La ferme est entrée de plein pied dans le giron de l’automne. Feuilles mortes partout, arbres épars, la nature se vide de son trop plein de vie. Comment a-t-on fait pour basculer aussi vite dans cette autre étape de la vie à la ferme? C’est un mystère qui me surprend à chaque fois. Il ne reste dans les champs que de longs rangs de légumes qui peupleront vos paniers au cours des prochaines semaines.

C’est une période qui me sied, quand cette même nature s’affaire à séparer le bon grain de l’ivraie, facilitant le travail de ce maraîcher et de nos employés. Entre deux récoltes, nous nous dépêchons de nettoyer les champs, ranger les derniers systèmes d’irrigation encore utilisés dans les tunnels et ramassant ici et là les accessoires que nous avions perdus de vue dans les grandes herbes de l’été…

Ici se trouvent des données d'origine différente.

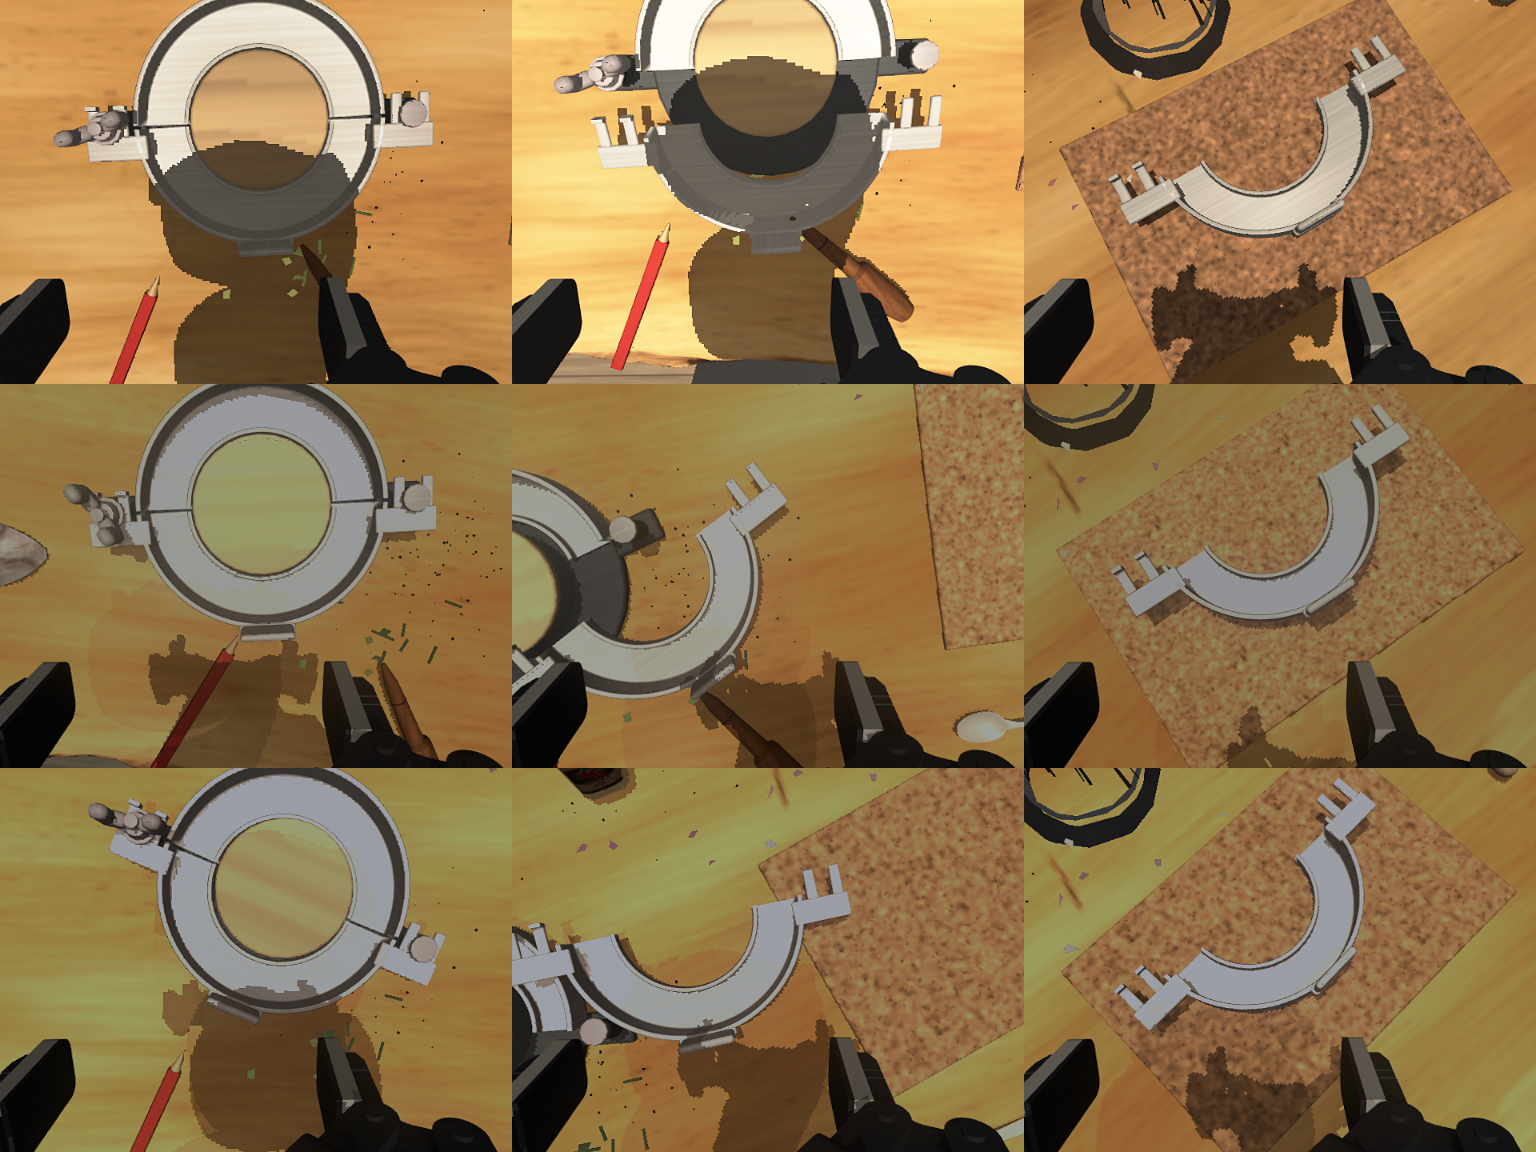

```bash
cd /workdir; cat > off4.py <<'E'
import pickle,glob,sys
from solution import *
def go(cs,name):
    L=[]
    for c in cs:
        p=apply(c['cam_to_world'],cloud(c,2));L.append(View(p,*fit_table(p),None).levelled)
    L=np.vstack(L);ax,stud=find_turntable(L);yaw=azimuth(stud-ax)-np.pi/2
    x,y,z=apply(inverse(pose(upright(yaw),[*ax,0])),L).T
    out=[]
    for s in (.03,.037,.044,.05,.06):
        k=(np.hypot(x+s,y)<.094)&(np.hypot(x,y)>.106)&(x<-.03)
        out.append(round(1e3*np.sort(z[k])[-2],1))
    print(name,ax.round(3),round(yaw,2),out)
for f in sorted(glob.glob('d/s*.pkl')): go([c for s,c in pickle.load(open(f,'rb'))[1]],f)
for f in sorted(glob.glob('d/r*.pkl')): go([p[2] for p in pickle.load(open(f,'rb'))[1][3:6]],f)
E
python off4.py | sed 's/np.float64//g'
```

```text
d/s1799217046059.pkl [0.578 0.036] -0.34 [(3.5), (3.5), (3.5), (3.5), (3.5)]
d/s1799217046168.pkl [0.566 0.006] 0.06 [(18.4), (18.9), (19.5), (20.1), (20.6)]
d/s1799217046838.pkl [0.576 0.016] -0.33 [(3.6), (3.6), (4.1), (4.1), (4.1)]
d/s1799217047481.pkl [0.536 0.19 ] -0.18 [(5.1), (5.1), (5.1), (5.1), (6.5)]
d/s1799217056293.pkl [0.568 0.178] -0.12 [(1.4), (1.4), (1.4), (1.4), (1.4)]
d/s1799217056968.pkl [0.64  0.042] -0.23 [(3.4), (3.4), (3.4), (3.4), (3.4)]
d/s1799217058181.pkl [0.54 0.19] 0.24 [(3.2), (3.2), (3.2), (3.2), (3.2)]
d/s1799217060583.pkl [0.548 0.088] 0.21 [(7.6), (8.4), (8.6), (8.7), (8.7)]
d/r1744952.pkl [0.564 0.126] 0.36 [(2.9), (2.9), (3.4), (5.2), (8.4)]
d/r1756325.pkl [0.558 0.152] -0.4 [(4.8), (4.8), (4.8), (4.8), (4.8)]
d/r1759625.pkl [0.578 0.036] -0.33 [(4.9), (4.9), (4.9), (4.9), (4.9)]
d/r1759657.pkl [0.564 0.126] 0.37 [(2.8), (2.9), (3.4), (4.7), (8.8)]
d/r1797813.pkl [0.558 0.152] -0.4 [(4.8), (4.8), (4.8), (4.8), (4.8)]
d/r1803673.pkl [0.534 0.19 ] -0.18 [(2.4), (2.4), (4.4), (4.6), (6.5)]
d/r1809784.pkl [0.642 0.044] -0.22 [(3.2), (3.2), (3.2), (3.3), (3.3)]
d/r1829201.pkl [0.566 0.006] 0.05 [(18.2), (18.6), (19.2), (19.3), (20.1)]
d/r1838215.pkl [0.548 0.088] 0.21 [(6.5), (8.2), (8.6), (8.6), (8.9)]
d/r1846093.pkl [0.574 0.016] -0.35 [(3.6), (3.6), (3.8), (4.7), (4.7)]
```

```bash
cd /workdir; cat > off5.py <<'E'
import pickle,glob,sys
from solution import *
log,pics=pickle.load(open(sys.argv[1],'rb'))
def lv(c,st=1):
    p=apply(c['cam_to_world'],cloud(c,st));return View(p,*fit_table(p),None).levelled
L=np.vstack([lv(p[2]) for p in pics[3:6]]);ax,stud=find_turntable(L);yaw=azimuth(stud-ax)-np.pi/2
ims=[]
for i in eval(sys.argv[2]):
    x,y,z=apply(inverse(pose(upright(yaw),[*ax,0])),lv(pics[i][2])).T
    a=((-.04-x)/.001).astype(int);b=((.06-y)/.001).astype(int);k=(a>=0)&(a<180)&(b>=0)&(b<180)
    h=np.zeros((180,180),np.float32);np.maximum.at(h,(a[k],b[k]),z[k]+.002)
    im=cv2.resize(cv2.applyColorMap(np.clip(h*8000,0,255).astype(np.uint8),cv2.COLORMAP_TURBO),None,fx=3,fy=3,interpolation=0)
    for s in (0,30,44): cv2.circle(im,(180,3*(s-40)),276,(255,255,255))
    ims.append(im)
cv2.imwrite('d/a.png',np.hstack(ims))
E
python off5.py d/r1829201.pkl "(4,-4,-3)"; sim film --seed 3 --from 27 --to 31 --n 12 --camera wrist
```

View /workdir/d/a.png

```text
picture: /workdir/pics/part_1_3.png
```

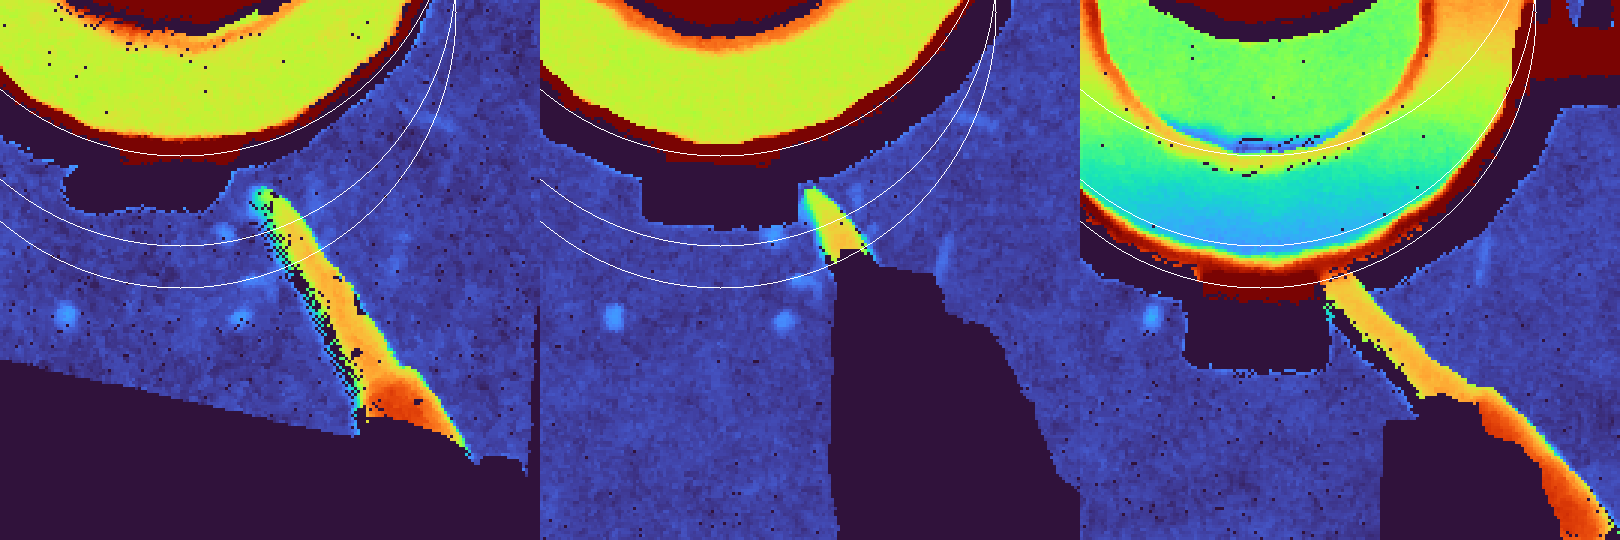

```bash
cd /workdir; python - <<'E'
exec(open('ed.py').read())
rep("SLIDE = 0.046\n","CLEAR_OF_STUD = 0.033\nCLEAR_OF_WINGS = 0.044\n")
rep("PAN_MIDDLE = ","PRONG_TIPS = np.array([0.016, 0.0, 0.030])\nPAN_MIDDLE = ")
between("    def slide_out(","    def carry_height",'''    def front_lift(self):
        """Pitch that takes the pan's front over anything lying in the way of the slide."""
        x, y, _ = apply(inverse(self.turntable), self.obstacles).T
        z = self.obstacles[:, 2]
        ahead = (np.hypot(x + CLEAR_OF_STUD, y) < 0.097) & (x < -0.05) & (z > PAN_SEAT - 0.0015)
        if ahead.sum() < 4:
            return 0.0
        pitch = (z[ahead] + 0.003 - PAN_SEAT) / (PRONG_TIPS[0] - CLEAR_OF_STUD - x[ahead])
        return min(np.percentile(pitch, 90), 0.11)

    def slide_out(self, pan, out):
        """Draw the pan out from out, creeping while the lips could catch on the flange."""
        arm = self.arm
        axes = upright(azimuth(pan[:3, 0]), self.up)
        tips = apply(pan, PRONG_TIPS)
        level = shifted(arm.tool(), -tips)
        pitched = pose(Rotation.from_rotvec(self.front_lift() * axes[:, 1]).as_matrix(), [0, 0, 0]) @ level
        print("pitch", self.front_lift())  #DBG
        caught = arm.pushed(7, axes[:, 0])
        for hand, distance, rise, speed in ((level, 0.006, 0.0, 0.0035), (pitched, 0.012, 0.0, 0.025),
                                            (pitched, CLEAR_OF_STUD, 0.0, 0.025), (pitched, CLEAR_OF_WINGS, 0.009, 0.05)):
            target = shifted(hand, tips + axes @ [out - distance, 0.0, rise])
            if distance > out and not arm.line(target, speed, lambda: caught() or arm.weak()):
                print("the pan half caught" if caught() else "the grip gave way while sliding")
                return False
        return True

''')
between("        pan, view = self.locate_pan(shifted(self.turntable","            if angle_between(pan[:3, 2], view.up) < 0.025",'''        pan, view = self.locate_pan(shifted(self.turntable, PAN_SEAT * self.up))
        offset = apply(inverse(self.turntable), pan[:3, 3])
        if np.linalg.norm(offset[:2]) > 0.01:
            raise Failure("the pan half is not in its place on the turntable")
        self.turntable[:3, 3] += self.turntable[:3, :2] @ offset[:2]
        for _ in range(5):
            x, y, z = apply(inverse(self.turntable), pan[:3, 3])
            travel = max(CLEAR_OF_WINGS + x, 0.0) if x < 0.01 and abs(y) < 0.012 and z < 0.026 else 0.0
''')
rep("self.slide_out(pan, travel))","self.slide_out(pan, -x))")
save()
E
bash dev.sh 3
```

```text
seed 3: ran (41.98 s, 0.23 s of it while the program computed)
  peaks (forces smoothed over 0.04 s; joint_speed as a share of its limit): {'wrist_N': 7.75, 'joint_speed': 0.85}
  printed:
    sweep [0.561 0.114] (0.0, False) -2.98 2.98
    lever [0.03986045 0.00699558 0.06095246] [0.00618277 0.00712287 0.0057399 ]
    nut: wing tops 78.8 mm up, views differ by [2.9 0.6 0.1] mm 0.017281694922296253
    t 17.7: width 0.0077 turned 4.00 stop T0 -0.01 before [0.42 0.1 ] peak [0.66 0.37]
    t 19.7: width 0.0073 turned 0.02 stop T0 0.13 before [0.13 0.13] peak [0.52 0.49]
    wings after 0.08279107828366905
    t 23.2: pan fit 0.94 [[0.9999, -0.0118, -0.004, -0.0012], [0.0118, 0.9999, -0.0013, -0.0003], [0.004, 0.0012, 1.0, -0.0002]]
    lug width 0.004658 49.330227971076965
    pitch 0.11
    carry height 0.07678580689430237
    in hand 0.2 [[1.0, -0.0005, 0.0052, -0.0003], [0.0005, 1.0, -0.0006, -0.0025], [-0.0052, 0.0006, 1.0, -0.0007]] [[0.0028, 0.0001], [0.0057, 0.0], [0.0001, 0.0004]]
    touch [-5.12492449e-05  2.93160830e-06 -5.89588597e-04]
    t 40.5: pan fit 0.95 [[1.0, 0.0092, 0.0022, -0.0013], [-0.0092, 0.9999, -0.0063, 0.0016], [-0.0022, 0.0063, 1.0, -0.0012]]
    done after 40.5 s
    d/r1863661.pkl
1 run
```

Nous nous apprêtons à récolter nos légumes racines, les radis de spécialité, les carottes et le rutabaga, libérant ainsi des pans entiers de champs que nous ensemencerons aussitôt avec un petit seigle d’automne. Je ne dirais pas que les choses se font dans l’urgence mais certainement avec un certain sentiment de fébrilité.

Dans les paniers, des légumes qui vous rappelleront que l’action de grâce est à nos portes. Pour certains, ce sera la buttercup, pour d’autres la citrouille ou encore la courge poivrée, chacune agrémentée de feuilles et de racines. Et en parlant de racines, j’aimerais attirer votre attention que ce n’est pas parce qu’ils sont durs comme fer quand vous les recevez que vous pouvez les entreposer dans vos frigos sans protection. Pour les apprécier le plus longtemps possible, nous vous invitons à les mettre dans des contenants en plastique entreposés dans votre frigidaire. Le ‘crisper’ du bas ne protège strictement rien et vos carottes vireront molles si vous les laissez à l’air libre, frigo ou pas.

Sur ce, au plaisir de vous retrouver tous.

Grand nettoyage

Le réveil a été brutal samedi dernier. Un gel plus ou moins annoncé venait de sévir, emportant avec lui tous nos espoirs et bien des mauvaises herbes. Méchant frimas, poussière blanche autant que les yeux pouvaient absorber, les champs en entier y ont goûté.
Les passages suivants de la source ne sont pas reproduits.